During his first year at the Academy in the small city in which el Patroncito lived, the boy struggled. He had played futbol in chain-linked fields outside of Washington DC and Chicago, but didn't like it much. He spoke some Spanish, but with an accent that made his classmates laugh. And he hated punching, so he was beaten every day. Once, until he urinated in his uniform shorts and socks.
He hadn't been able to bring anything with him from either of his old houses or rooms. That's not the truth. He had brought his cell phone, but the battery had died a long time ago, and he hadn't been able to get it to work in Mexico anyway. In his new room in el Patroncito's dark house, he tried to occupy himself with learning new things.

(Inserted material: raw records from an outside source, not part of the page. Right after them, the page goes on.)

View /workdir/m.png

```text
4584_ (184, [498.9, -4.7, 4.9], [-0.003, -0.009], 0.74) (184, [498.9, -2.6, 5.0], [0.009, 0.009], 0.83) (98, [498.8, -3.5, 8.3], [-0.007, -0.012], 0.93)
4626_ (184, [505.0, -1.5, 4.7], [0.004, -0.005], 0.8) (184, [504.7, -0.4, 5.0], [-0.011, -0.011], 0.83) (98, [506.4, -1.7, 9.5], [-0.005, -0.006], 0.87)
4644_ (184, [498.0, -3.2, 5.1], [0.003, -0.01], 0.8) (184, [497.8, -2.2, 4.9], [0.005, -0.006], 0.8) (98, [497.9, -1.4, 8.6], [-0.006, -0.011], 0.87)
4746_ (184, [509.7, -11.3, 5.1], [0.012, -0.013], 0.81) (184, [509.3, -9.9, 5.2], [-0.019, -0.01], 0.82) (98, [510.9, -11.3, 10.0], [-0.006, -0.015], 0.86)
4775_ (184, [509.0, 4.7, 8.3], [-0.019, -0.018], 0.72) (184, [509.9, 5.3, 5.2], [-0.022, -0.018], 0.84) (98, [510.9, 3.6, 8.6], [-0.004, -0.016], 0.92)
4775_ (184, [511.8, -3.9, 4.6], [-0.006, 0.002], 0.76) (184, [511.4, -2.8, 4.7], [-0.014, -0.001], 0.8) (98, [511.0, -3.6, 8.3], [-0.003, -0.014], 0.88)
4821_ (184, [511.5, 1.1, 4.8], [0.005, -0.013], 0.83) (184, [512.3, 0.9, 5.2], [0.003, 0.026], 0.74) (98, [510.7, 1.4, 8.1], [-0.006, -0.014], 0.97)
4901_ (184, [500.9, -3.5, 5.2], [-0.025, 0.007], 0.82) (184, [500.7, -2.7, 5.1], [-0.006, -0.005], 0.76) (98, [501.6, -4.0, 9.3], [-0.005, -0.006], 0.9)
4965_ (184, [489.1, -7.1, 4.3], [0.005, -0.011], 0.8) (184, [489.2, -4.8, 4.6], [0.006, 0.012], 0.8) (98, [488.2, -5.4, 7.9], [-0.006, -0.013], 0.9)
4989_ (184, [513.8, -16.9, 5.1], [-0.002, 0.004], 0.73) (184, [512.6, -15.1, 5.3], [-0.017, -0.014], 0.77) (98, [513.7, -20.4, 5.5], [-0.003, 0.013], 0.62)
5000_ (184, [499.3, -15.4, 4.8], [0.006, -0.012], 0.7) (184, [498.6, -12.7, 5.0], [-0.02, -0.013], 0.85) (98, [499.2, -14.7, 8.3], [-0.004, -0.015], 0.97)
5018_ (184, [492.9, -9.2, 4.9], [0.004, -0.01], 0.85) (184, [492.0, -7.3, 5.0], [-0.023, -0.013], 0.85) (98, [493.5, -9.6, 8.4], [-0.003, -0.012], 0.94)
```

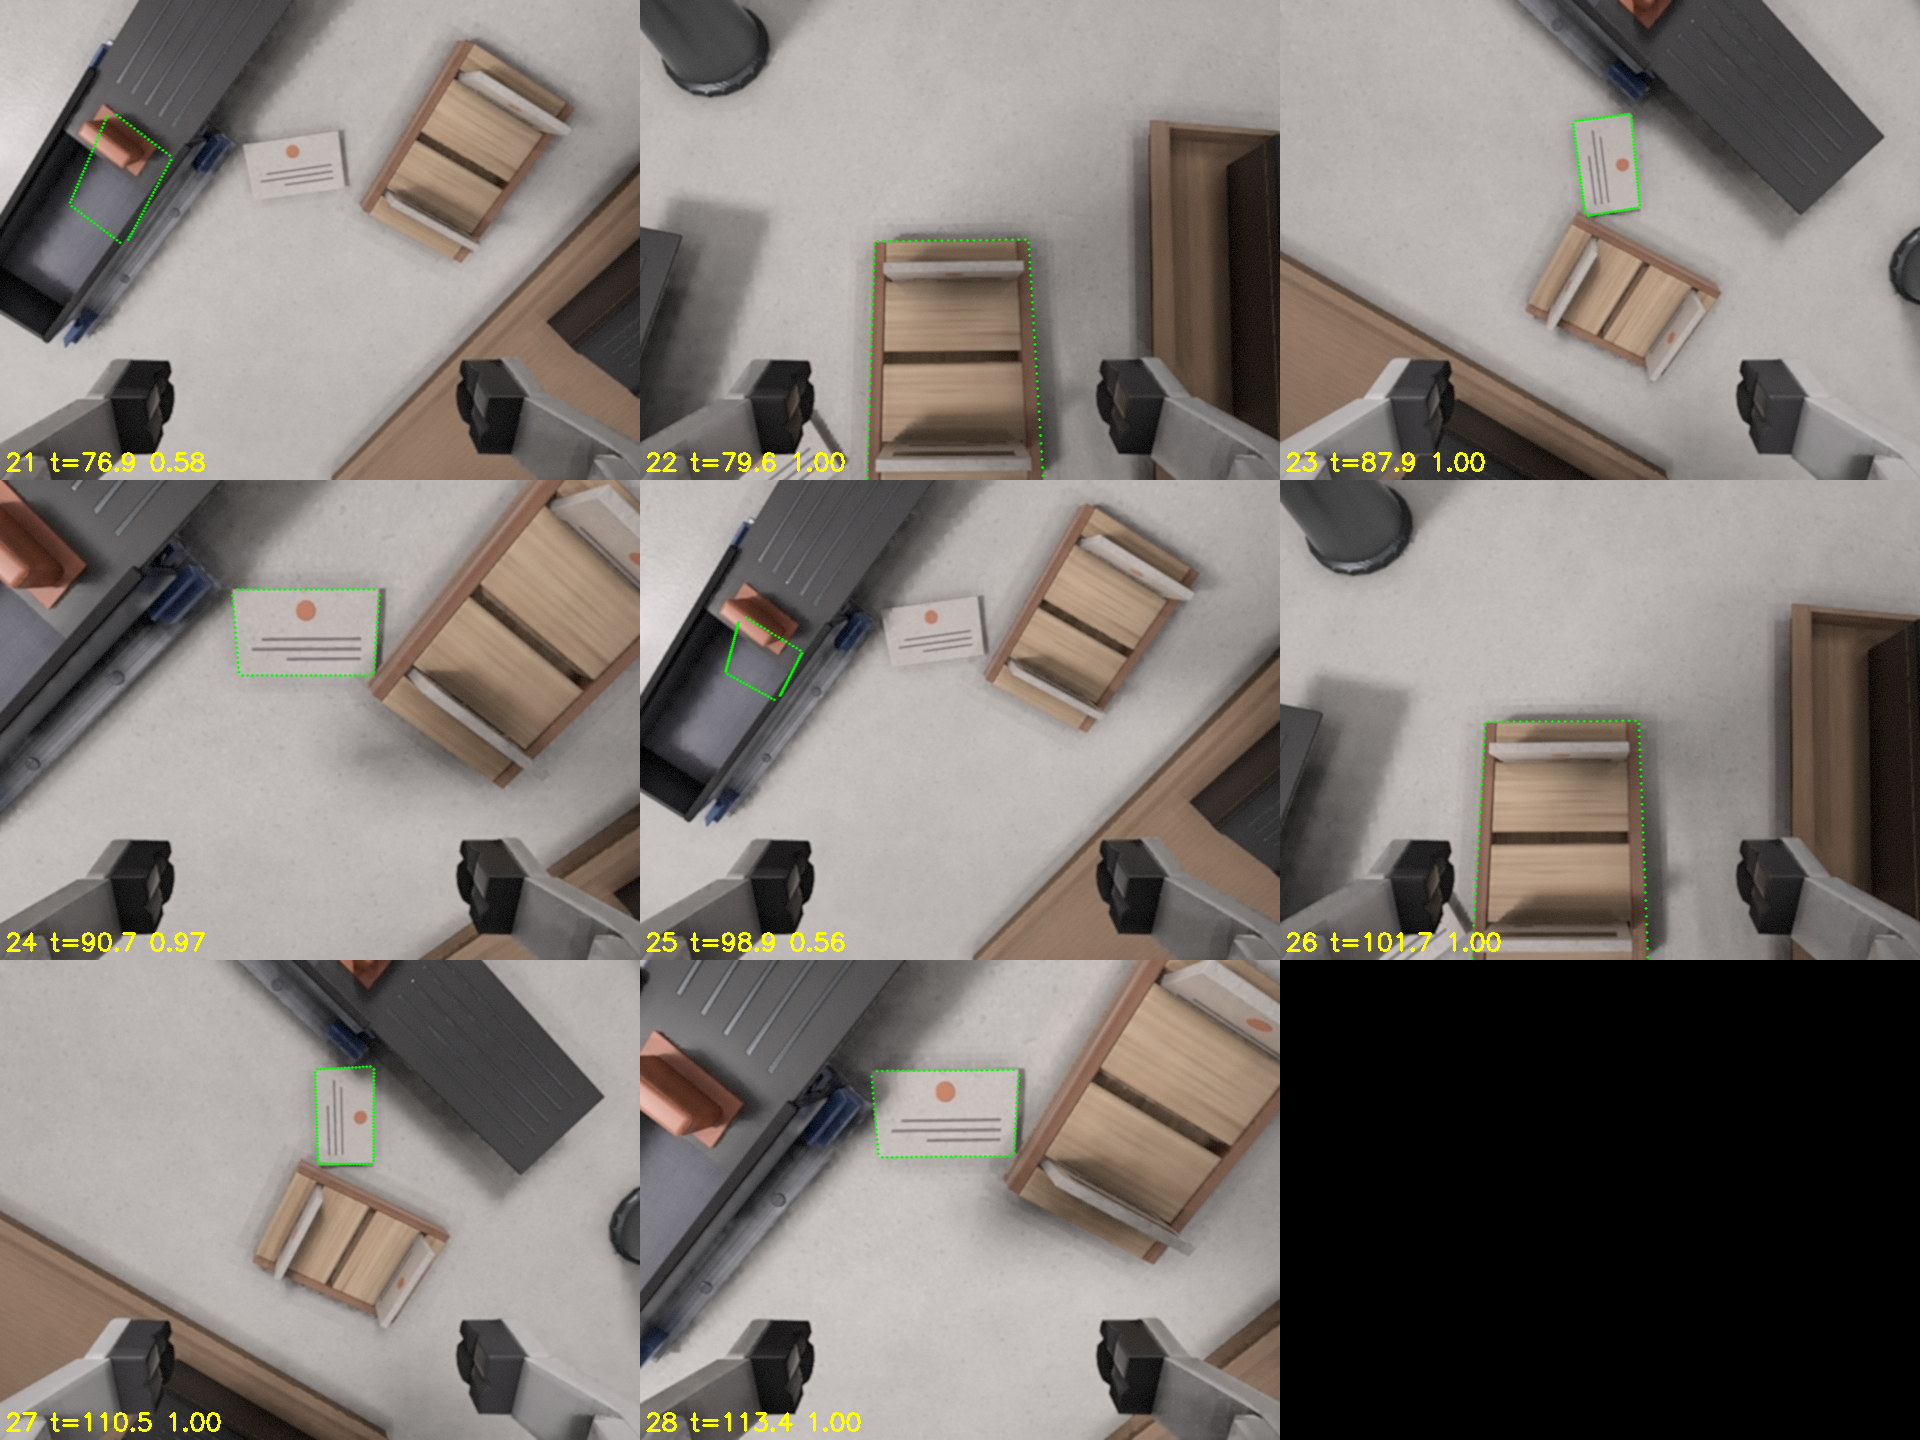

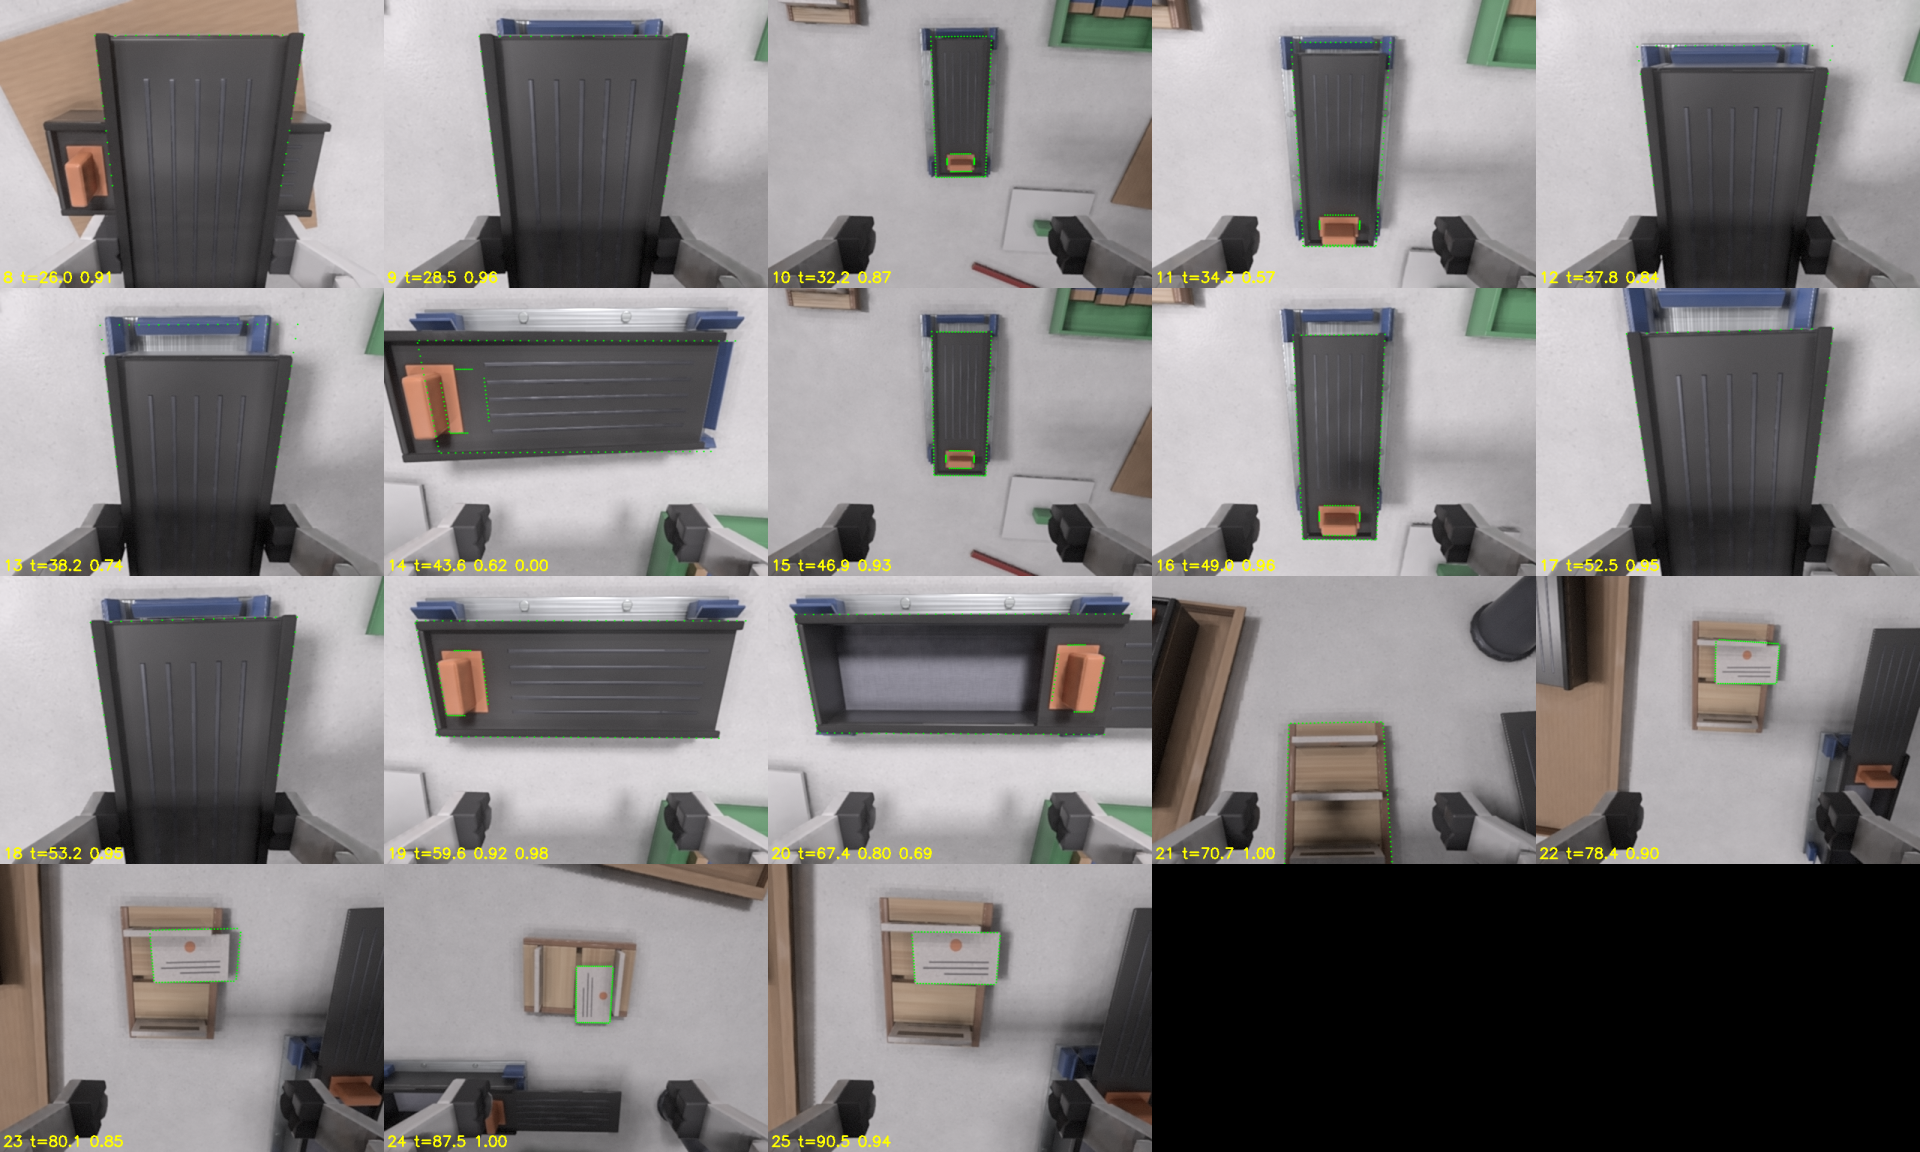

Some of the new things he had discovered in el Patroncito's house were quite old. There was a deep red cabinet of books that stretched the entire length of the upper hall. It was lit from the inside by flickering orange lamps that showed the dust on the windows and warmed the little worms that coated the book tops and made their homes in the yellowing pages. All of the blood red leather books looked alike, from their swirled green-gold insides, their flimsy transparent pages covering pictures, the thick black and white drawings, and the edges cut even and covered in gold.
In a drawer he had found a gigantic pair of chrome scissors and a thin paperback in a box. It had been the only book in the cabinets in English. "From Sun to Sound". The box contained bits of wire, several diodes, a small black plate, and a twisted wire earphone the color of artificial limbs. The book contained a course in the concept of electricity. It hadn't required a soldering gun, though he wished it had. And after he read the instruction book it took only an hour to finish the kit. It was much later that he heard the sounds of the sun.
The boy had never had a grandfather, but el Patroncito was not his grandfather.
"If I were, you wouldn't be in this situation."
He had no relatives. El Patroncito was the only human who had treated him kindly since that day. When he arrived at the house, el Patron had patted his shoulder.
"You've been through a lot. Put your bags away and we'll eat something that Rosalia has cooked us. It won't be good, but in your state I don't think you'll care."
Rosalia had hurried him up the iron railed staircase, past the cabinet of books, to his dark room then returned to her tasks. He opened the heavy door to his room to find split logs crackling white in the small fireplace. The wooden bed shifted with his weight. He left his bags on the flat blanket. How badly he had wanted to sleep or to hide. El Patroncito yelled loudly from the front of the house. Why had he not come back immediately? Why had he not listened? Newness and fear overtook his loneliness.
From the first day, he felt that el Patroncito wanted to be rid of him. Had he ruined everything from the start by not listening? But he had been tired! Surely the old man hadn't expected him to run back down the stairs? He would never know. When he arrived at the thick wooden table, el Patroncito's eyes did not meet his. Rosalia laughed in her cocina. They ate stringy stewed pork and cold tortillas in silence broken only by the old man's knife grinding into his wooden plate. They didn't speak again until late next day.
During the first few months, the boy began to settle in to his new life and felt that he had been wrong about el Patroncito. It seemed the old man had begun to enjoy his company. He seemed to like teaching the boy. They went on walks--short walks around the square--by the sleeping indios and their blankets and wool-wrapped dolls. He told the boy what the city used to look like when he was young. He told the boy about how los indios used to have respect for ladinos who owned land like him.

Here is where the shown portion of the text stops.